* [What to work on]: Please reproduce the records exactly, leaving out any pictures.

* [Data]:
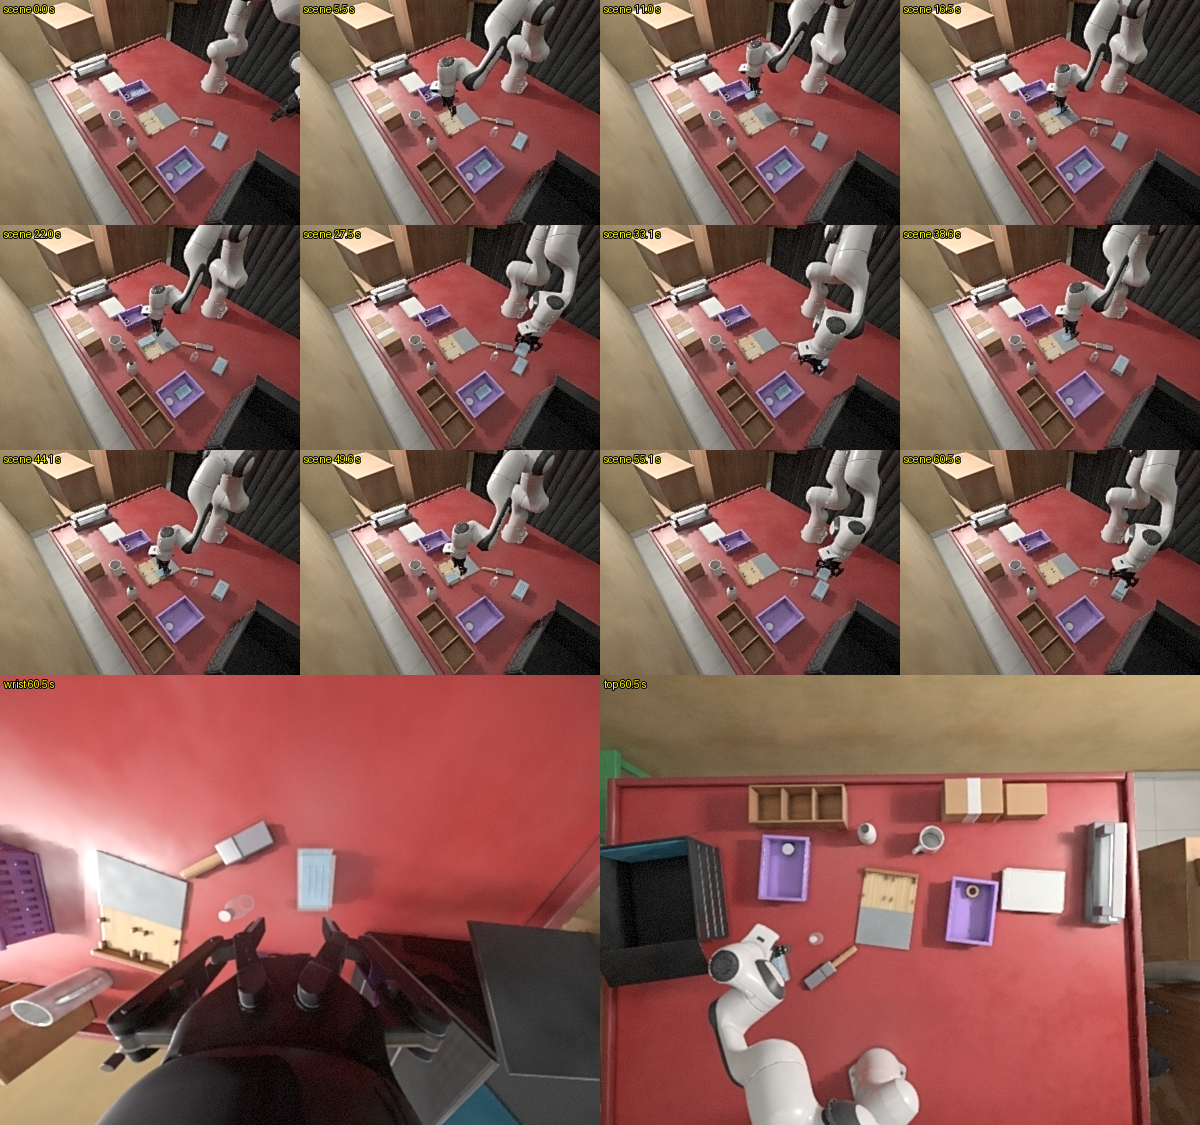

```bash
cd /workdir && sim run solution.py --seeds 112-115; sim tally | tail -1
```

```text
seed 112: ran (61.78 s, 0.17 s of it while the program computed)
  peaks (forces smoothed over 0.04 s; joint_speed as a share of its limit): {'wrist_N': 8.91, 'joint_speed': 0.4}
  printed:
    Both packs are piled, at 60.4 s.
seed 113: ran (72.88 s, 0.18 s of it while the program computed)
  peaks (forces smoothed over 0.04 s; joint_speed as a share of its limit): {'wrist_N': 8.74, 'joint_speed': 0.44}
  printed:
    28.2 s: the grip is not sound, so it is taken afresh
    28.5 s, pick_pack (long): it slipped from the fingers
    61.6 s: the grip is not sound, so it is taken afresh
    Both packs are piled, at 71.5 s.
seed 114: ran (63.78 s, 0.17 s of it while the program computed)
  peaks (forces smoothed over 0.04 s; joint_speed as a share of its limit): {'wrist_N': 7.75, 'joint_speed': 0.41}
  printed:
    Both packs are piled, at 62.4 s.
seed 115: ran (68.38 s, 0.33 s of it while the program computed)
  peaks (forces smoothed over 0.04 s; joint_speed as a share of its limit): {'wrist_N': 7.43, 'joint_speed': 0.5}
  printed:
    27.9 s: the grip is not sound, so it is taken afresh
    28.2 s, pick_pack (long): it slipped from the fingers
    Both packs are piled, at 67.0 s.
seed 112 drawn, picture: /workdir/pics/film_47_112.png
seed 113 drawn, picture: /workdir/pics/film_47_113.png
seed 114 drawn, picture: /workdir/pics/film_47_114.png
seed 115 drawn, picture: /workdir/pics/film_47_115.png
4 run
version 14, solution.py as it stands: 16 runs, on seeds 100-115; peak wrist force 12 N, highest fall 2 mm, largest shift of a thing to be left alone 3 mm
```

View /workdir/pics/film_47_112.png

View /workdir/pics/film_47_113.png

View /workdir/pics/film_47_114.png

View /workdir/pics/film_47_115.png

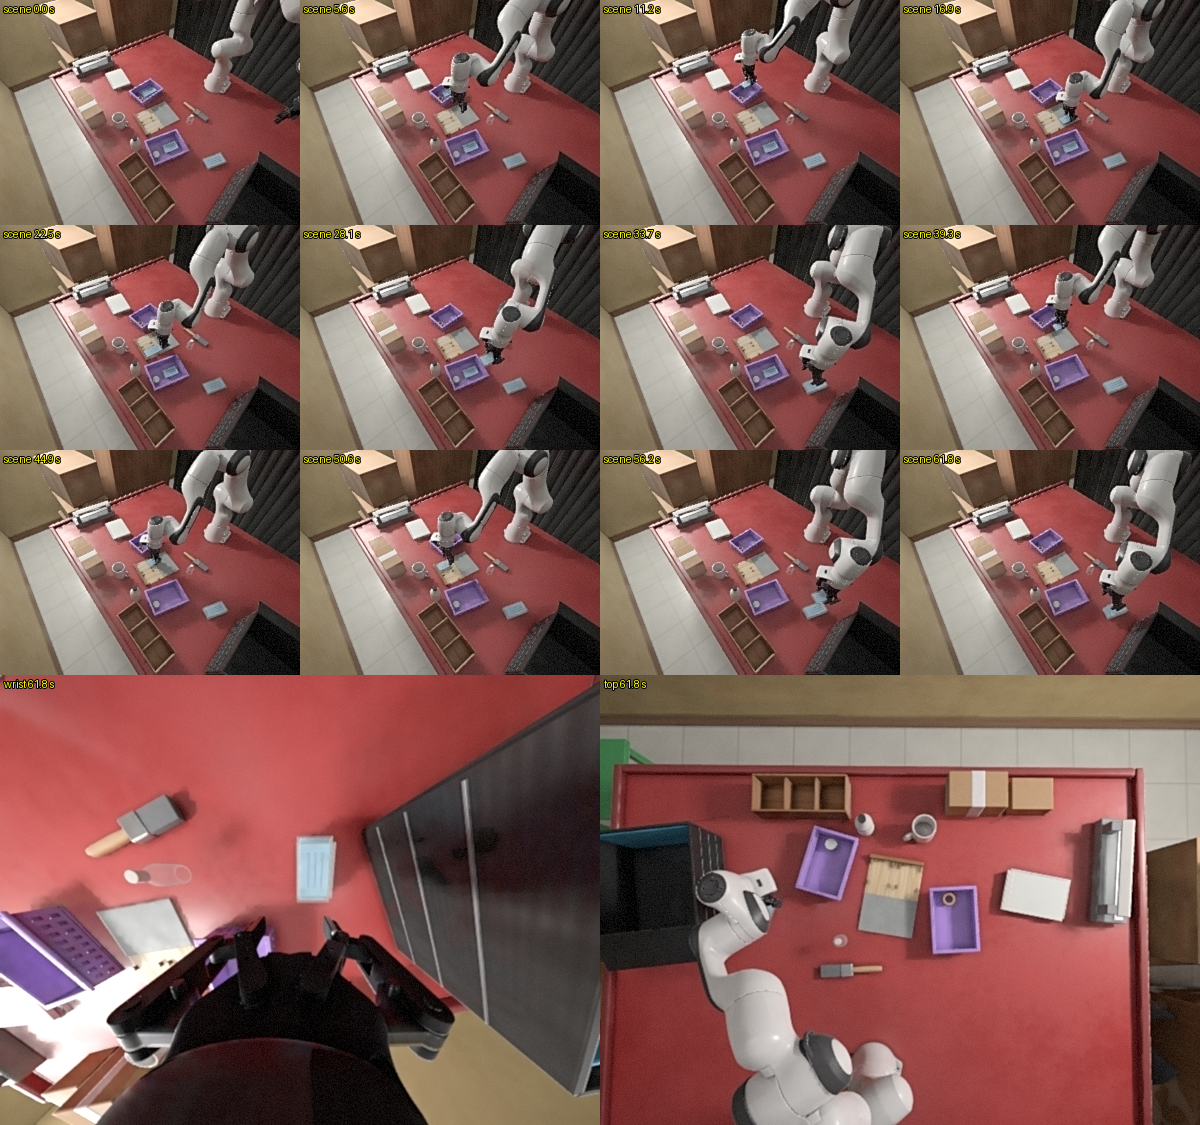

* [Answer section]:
```bash
cd /workdir && sim run solution.py --seeds 112-115; sim tally | tail -1
```

```text
seed 112: ran (61.78 s, 0.17 s of it while the program computed)
  peaks (forces smoothed over 0.04 s; joint_speed as a share of its limit): {'wrist_N': 8.91, 'joint_speed': 0.4}
  printed:
    Both packs are piled, at 60.4 s.
seed 113: ran (72.88 s, 0.18 s of it while the program computed)
  peaks (forces smoothed over 0.04 s; joint_speed as a share of its limit): {'wrist_N': 8.74, 'joint_speed': 0.44}
  printed:
    28.2 s: the grip is not sound, so it is taken afresh
    28.5 s, pick_pack (long): it slipped from the fingers
    61.6 s: the grip is not sound, so it is taken afresh
    Both packs are piled, at 71.5 s.
seed 114: ran (63.78 s, 0.17 s of it while the program computed)
  peaks (forces smoothed over 0.04 s; joint_speed as a share of its limit): {'wrist_N': 7.75, 'joint_speed': 0.41}
  printed:
    Both packs are piled, at 62.4 s.
seed 115: ran (68.38 s, 0.33 s of it while the program computed)
  peaks (forces smoothed over 0.04 s; joint_speed as a share of its limit): {'wrist_N': 7.43, 'joint_speed': 0.5}
  printed:
    27.9 s: the grip is not sound, so it is taken afresh
    28.2 s, pick_pack (long): it slipped from the fingers
    Both packs are piled, at 67.0 s.
seed 112 drawn, picture: /workdir/pics/film_47_112.png
seed 113 drawn, picture: /workdir/pics/film_47_113.png
seed 114 drawn, picture: /workdir/pics/film_47_114.png
seed 115 drawn, picture: /workdir/pics/film_47_115.png
4 run
version 14, solution.py as it stands: 16 runs, on seeds 100-115; peak wrist force 12 N, highest fall 2 mm, largest shift of a thing to be left alone 3 mm
```

View /workdir/pics/film_47_112.png

View /workdir/pics/film_47_113.png

View /workdir/pics/film_47_114.png

View /workdir/pics/film_47_115.png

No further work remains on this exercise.